In Ayurveda, grounding botanicals like vetiver, calamus and ashwagandha have been depended upon to pacify the nervous system and strengthen the body’s responses to stress, and they’re central to Ayurvedic topical preparations. Last month, Ayurvedic beauty and wellness brand Uma launched Pure Calm Wellness Essence Magnesium Oil Spray containing vetiver and magnesium for grounding and relaxation.
Wellness brands playing in the psychedelic-adjacent space have been getting into grounding, too. The Alchemist’s Kitchen, the New York City wellness destination embracing mind-altering plants, has launched the $68 Liquid Hapé Spray with native tobacco leaves and tree resins, among its several plant and herbal ingredients. It’s designed to be sprayed into the palms and then deeply inhaled for grounding and centering.
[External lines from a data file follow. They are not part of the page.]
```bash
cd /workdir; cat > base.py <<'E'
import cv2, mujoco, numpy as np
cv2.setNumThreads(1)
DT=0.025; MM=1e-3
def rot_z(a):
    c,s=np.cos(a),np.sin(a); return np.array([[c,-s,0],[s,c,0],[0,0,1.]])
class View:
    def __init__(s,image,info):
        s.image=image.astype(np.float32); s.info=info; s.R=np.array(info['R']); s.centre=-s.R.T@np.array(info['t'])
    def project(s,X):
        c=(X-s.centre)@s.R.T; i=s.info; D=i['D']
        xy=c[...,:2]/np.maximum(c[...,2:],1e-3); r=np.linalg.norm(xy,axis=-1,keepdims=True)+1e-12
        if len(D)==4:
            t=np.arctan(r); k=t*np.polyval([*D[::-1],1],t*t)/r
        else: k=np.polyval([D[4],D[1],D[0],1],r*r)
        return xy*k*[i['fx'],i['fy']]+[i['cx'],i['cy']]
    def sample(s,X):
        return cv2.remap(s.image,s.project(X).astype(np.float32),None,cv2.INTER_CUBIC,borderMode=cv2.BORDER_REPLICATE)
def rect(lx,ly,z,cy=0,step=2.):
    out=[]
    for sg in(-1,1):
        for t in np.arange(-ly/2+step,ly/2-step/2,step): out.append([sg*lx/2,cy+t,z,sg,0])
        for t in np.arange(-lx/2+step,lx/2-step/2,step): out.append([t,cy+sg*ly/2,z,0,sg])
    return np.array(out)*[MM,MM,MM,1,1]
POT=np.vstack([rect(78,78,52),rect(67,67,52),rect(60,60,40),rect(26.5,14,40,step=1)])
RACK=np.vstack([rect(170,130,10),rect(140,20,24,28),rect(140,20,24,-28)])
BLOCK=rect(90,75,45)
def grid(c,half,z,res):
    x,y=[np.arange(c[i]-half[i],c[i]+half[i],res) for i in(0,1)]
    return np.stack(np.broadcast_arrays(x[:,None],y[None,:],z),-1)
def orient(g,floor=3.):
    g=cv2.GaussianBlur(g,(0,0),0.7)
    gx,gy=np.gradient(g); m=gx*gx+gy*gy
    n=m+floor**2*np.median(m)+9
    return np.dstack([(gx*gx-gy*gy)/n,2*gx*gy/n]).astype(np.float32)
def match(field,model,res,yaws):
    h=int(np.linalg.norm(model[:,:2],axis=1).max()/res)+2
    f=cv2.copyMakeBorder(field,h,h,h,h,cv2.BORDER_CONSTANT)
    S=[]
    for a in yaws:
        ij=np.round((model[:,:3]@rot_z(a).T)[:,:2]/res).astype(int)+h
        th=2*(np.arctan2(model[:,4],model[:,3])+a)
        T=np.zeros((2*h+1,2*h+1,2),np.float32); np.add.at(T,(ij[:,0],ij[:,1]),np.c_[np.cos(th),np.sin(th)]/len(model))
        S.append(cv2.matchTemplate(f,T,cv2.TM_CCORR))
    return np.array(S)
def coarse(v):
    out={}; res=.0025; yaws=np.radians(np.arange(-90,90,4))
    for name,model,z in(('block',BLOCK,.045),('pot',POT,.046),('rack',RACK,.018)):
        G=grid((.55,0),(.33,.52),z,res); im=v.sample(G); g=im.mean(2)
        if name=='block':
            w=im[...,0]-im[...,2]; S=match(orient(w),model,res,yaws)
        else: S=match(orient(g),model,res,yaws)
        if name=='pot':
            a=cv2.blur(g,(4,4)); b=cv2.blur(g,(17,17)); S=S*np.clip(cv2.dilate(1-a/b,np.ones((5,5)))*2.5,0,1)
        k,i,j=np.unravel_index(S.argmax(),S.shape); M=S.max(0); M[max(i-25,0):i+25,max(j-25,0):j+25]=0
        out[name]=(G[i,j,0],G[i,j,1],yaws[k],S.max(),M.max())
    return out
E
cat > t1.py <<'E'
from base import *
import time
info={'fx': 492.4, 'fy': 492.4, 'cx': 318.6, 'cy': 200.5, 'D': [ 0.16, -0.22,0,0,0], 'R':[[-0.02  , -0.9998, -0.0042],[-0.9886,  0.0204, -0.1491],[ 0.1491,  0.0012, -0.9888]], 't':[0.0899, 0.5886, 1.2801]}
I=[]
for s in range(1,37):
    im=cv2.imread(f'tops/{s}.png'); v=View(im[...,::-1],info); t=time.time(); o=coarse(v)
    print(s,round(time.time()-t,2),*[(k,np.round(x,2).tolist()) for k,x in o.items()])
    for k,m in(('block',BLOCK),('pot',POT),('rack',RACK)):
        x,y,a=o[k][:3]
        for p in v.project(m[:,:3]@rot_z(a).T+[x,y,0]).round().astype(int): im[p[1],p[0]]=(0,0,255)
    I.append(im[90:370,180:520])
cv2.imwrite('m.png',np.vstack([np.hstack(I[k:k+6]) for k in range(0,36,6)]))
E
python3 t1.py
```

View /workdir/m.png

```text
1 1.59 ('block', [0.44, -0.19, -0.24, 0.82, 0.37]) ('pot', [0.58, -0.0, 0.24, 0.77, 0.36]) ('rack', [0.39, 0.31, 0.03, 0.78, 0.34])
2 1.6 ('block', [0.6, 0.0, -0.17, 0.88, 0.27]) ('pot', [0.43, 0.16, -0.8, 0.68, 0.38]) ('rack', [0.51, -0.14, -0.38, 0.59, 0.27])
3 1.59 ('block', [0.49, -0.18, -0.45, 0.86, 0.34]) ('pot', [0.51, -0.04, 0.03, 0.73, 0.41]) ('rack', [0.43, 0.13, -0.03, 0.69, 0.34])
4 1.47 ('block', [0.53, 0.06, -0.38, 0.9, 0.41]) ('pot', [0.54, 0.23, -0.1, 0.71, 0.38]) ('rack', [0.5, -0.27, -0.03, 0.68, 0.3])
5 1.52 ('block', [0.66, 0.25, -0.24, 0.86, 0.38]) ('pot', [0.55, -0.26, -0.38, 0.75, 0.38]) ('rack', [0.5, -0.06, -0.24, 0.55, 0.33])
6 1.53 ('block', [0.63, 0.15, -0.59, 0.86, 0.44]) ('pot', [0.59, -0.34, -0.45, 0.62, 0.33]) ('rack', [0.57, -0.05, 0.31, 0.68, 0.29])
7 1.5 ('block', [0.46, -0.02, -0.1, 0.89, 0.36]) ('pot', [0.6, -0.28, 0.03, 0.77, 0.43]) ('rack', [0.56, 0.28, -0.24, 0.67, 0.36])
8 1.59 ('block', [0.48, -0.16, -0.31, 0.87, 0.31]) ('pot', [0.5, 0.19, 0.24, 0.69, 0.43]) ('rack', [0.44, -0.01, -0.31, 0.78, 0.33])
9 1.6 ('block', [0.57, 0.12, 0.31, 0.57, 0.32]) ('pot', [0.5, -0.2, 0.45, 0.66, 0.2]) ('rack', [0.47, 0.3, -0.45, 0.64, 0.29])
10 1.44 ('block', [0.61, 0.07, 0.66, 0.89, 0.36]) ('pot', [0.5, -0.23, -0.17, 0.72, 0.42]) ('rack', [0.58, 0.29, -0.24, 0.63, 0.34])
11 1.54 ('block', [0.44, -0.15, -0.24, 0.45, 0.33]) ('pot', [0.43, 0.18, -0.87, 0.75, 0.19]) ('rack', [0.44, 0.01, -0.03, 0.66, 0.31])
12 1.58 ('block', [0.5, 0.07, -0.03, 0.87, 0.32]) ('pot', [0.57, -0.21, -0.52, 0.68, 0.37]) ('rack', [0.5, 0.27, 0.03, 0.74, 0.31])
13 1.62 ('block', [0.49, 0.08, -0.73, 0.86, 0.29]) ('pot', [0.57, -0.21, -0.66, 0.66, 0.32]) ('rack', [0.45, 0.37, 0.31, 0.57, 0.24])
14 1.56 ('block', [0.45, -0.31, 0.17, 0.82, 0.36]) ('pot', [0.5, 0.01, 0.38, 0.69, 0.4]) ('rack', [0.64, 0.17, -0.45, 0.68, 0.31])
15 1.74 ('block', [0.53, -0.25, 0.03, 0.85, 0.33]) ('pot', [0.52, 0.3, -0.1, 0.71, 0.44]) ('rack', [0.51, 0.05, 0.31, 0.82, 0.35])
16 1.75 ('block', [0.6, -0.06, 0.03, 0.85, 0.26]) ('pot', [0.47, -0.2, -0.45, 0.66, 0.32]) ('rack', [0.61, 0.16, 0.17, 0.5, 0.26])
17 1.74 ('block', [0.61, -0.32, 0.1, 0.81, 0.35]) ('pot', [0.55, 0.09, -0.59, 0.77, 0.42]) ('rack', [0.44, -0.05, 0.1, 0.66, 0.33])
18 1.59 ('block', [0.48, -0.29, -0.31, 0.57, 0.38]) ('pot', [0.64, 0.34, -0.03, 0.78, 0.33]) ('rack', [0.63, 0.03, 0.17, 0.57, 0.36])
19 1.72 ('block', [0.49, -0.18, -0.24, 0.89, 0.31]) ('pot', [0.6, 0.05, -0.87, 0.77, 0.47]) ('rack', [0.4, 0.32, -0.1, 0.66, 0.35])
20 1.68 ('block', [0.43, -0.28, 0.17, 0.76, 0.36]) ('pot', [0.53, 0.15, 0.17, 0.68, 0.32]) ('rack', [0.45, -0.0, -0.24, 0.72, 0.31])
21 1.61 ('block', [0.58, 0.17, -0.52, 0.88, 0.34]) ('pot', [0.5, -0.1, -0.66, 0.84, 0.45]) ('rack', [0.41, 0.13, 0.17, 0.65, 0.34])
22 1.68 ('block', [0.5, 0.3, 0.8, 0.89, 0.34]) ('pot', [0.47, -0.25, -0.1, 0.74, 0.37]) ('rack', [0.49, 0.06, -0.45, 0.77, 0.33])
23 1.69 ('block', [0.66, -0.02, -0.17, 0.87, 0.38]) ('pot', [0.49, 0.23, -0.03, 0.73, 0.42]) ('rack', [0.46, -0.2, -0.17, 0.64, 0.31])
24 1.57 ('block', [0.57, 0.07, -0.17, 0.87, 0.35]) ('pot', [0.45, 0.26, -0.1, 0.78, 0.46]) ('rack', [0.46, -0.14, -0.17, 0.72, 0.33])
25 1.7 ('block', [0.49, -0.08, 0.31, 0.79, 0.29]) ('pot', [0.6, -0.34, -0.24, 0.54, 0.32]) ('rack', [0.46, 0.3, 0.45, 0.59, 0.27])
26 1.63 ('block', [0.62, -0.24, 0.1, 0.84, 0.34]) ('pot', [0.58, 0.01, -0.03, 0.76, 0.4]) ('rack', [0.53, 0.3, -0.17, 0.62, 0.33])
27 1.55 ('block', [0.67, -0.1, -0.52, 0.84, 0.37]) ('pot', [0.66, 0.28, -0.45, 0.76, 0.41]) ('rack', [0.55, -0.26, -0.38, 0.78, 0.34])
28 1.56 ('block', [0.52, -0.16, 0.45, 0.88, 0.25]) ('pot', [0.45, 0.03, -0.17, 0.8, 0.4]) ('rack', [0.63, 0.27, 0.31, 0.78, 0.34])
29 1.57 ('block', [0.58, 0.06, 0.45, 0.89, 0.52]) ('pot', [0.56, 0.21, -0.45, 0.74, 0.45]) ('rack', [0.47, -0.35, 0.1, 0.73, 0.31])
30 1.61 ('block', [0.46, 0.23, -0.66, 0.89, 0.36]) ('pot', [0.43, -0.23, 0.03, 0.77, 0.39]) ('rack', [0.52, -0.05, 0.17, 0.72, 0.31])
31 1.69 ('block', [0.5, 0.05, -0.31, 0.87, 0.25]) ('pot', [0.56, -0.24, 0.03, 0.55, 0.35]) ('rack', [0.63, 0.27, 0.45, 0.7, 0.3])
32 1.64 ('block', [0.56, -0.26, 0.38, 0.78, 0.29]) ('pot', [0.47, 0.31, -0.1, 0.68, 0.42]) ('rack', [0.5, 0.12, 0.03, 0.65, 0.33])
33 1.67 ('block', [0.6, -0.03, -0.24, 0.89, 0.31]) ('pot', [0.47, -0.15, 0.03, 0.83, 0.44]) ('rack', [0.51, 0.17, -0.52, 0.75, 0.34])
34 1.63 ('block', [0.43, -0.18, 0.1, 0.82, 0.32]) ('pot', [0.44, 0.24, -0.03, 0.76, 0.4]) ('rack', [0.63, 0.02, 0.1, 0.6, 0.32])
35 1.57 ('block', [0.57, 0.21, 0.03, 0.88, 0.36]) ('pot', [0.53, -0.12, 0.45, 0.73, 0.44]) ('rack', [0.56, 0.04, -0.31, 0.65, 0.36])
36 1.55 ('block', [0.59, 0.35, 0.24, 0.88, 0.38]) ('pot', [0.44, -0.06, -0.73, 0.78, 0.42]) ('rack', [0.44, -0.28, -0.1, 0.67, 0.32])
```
Allies Botanicals, a new tincture brand from Mathew Gerson, founder of sexual wellness brand Foria, and herbalist and TCM practitioner Ben Zappin, aims to guide people through psychedelics journeys. It’s starting with the $108 The Journey Collection with four tincture formulas: Centering, Grounding, Integrating and Sustaining.
Grounding’s formula, which has California poppy, kava kava, wood betony, Western pasqueflower and blue vervain rose, was developed to assist users in anchoring themselves following often disorienting psychedelic trips. Zappin says, “After these journeys, where insights can feel vast and emotions can run deep, it’s essential to come back to a stable center.”
While Quantum Clinic’s Lehman sees the draw of grounding sheets, sprays, mats and tinctures to soothe the cluttered and fretful mind, she cautions products aren’t generally the answer for achieving groundedness.
“There’s this implicit bias that so many of us subscribe to that there’s something out there that will make this thing that I’m experiencing or this discomfort, feel better,” she says. “To large degrees it can temporarily, but grounding represents a paradigm shift where we’re remembering our innate wholeness, we’re remembering our connection to all that is and vis-a-vis that implicit completeness or wholeness. Then, we’re allowing our body to kick in its own self-healing mechanisms.”